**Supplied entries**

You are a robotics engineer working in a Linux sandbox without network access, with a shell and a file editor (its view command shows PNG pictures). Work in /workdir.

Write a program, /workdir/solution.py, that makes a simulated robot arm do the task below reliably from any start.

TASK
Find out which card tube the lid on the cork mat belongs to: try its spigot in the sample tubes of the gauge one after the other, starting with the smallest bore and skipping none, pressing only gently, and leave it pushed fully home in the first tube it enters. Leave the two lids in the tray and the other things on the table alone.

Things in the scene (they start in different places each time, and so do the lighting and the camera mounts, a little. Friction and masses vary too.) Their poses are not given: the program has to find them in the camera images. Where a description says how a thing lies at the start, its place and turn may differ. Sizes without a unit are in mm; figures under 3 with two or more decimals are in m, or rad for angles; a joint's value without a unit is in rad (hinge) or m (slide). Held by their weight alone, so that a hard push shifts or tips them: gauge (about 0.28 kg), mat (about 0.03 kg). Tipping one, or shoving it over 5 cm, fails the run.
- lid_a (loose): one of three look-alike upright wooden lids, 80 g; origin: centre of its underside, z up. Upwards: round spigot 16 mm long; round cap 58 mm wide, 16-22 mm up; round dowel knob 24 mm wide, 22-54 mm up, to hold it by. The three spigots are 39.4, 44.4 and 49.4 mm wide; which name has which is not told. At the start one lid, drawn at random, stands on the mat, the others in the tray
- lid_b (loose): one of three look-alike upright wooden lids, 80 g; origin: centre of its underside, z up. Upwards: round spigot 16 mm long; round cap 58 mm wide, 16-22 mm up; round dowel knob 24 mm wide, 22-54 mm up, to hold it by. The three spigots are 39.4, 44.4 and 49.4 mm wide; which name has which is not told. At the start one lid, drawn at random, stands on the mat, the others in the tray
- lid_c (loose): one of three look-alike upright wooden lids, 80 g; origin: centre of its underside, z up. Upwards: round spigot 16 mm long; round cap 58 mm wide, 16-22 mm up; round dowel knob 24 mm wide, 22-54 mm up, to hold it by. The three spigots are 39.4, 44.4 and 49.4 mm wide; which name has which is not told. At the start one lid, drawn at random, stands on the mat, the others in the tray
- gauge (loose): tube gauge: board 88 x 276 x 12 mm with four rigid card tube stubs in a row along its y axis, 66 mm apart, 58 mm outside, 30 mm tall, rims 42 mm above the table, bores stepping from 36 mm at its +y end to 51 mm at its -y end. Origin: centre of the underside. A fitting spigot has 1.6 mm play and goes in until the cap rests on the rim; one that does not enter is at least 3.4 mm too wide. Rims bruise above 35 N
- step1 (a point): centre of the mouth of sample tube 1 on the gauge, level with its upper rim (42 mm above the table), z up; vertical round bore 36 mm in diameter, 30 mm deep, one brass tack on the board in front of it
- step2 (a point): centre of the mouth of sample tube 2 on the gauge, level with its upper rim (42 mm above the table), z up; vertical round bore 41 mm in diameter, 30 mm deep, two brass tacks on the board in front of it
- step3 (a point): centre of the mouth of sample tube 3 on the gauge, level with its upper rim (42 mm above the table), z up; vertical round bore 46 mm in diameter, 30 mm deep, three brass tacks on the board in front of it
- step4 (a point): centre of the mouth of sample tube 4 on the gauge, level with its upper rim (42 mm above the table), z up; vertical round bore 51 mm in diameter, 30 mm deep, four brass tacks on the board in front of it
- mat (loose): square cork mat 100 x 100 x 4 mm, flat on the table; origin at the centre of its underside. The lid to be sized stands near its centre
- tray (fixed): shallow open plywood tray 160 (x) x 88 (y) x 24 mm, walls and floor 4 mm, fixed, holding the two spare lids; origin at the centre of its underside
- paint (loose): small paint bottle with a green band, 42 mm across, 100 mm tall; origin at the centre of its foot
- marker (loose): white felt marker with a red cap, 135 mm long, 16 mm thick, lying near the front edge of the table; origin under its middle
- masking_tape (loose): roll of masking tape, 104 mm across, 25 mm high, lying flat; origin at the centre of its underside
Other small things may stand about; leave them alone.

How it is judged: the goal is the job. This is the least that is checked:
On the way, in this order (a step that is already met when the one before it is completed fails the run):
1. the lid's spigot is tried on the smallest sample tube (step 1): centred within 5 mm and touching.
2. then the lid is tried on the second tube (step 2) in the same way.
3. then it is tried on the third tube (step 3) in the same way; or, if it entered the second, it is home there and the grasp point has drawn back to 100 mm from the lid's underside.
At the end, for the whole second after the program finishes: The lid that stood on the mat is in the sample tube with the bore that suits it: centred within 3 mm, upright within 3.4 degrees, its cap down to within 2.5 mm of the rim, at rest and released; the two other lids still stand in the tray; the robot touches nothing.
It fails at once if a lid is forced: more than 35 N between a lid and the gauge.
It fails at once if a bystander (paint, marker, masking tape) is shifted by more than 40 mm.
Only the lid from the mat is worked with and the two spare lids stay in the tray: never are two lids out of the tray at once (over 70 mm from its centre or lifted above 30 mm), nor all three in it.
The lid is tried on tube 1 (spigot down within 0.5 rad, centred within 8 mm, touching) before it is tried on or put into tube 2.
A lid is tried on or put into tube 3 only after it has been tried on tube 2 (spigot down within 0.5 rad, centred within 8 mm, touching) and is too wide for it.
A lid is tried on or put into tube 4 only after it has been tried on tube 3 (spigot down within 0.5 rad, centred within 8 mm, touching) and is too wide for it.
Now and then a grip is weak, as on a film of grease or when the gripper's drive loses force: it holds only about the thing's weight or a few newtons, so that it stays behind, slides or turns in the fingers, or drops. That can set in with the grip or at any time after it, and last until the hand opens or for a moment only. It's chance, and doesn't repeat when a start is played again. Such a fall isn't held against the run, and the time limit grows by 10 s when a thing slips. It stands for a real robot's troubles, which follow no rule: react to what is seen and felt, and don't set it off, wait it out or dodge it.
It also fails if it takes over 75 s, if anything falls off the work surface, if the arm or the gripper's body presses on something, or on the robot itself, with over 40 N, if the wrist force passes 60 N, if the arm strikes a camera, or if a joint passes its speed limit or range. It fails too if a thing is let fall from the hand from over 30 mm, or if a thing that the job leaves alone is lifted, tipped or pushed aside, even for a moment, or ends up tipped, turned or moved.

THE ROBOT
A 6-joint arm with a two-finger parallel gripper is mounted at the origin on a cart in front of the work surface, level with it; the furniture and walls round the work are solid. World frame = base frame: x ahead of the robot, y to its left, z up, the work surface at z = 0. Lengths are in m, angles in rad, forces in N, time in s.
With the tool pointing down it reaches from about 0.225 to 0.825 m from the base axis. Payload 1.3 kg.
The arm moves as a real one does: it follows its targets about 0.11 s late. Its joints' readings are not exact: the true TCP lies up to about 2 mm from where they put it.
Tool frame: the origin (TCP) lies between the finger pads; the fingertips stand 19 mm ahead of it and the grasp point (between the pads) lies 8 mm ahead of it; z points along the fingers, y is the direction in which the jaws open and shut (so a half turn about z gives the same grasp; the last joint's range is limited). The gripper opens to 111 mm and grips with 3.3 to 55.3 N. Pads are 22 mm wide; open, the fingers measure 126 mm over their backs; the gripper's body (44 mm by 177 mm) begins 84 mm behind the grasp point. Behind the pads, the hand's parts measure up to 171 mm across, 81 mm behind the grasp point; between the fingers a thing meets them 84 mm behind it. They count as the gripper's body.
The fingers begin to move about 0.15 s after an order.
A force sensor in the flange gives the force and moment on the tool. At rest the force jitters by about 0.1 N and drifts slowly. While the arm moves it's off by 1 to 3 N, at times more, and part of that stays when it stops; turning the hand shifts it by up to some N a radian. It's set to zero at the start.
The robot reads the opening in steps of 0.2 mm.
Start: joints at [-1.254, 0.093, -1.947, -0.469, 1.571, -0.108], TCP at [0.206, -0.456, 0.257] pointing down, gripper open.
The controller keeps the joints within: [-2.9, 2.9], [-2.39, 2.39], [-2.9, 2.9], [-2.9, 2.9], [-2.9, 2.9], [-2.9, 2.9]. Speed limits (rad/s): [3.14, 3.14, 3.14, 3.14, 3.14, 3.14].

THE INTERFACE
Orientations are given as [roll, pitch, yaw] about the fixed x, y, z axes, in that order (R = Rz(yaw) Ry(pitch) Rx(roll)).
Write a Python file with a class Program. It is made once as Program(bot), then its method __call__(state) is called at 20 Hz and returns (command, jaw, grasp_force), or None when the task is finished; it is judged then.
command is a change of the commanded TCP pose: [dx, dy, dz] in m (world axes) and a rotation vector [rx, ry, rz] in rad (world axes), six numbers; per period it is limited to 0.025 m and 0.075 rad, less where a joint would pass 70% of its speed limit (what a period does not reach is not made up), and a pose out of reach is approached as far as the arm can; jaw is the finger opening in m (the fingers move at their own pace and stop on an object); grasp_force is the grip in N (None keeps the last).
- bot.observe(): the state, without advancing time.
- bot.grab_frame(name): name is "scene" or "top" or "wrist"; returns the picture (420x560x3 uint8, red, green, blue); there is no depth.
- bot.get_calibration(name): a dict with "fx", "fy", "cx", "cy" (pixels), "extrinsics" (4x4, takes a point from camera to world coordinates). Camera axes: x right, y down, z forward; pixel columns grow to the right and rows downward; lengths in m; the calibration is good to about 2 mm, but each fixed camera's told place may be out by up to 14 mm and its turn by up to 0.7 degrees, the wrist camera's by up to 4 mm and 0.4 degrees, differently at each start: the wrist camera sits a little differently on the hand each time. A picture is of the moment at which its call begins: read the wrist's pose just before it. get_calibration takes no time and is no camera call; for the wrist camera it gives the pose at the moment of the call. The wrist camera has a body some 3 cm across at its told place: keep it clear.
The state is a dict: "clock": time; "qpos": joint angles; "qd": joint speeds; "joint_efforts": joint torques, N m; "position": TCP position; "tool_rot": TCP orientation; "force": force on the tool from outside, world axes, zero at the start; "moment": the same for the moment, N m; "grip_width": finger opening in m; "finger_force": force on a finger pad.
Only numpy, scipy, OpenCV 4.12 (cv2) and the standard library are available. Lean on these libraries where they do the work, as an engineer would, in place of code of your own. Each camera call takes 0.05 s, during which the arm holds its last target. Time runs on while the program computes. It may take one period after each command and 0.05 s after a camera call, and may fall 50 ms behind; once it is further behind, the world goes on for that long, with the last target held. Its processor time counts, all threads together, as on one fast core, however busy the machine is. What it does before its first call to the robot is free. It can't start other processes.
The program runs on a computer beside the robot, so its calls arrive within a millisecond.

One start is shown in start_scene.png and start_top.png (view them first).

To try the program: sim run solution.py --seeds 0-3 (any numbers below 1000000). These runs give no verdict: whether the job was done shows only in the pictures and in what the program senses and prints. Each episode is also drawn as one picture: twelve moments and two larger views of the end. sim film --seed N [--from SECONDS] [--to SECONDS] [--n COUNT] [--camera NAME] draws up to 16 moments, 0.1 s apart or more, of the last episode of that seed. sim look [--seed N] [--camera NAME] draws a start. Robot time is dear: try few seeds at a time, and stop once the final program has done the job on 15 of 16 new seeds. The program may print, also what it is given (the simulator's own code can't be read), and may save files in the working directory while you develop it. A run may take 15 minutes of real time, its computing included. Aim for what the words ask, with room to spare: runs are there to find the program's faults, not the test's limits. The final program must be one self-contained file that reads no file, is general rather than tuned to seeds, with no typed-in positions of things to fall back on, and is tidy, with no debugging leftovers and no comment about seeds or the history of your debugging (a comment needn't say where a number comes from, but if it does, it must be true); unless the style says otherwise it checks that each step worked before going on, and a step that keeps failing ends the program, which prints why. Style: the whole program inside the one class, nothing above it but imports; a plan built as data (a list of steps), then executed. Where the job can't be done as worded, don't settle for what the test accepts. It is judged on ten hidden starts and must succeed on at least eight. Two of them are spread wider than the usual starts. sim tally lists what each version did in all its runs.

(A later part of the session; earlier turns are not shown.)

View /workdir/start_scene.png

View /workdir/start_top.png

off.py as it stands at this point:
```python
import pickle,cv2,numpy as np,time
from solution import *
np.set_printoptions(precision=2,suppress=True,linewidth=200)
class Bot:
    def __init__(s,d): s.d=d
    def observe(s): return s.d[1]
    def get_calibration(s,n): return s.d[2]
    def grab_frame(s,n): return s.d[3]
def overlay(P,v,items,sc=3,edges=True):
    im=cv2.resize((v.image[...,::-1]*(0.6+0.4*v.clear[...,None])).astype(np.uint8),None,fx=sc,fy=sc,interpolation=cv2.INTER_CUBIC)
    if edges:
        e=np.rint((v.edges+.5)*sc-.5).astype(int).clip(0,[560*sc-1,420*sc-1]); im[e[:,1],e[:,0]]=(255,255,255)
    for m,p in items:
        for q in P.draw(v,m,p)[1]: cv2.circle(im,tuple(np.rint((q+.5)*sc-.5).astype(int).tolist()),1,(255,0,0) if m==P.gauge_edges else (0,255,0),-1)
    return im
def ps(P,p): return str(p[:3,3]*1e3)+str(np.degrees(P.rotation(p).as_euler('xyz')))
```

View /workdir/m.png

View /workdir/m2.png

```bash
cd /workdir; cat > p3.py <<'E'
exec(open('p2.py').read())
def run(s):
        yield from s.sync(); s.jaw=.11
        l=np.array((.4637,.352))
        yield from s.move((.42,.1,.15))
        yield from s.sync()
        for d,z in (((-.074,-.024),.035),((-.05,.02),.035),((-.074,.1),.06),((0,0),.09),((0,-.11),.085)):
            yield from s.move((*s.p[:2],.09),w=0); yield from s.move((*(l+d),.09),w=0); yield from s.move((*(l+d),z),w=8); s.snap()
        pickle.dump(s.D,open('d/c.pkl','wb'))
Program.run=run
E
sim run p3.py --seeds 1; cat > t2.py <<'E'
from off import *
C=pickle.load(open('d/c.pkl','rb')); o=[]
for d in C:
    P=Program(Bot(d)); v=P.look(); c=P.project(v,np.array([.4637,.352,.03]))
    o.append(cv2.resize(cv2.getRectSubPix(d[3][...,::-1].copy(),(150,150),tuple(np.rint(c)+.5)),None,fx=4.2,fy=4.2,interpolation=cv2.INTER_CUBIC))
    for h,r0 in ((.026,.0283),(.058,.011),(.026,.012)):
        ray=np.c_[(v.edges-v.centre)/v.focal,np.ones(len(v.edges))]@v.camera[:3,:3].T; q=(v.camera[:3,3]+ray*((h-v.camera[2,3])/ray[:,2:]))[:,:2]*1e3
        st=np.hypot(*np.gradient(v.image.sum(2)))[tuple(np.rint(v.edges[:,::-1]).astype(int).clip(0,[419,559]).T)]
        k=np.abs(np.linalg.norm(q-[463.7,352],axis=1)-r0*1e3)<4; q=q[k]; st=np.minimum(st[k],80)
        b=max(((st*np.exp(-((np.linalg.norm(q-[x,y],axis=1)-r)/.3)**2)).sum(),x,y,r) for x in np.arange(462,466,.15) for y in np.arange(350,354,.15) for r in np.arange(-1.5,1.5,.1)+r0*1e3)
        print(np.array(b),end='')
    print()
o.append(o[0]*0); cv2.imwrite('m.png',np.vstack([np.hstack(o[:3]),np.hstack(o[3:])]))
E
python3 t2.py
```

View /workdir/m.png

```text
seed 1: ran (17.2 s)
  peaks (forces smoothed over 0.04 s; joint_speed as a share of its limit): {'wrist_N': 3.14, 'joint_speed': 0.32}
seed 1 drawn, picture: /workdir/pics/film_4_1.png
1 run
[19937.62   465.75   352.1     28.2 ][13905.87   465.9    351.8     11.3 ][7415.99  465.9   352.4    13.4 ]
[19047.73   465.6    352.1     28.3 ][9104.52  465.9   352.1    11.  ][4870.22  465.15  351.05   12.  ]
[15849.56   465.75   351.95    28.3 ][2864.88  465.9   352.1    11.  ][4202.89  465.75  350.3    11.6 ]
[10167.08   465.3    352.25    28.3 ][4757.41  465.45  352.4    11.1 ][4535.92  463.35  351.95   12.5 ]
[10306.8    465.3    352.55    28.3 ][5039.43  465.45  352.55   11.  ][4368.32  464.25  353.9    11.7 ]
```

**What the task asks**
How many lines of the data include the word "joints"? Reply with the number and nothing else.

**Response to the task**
3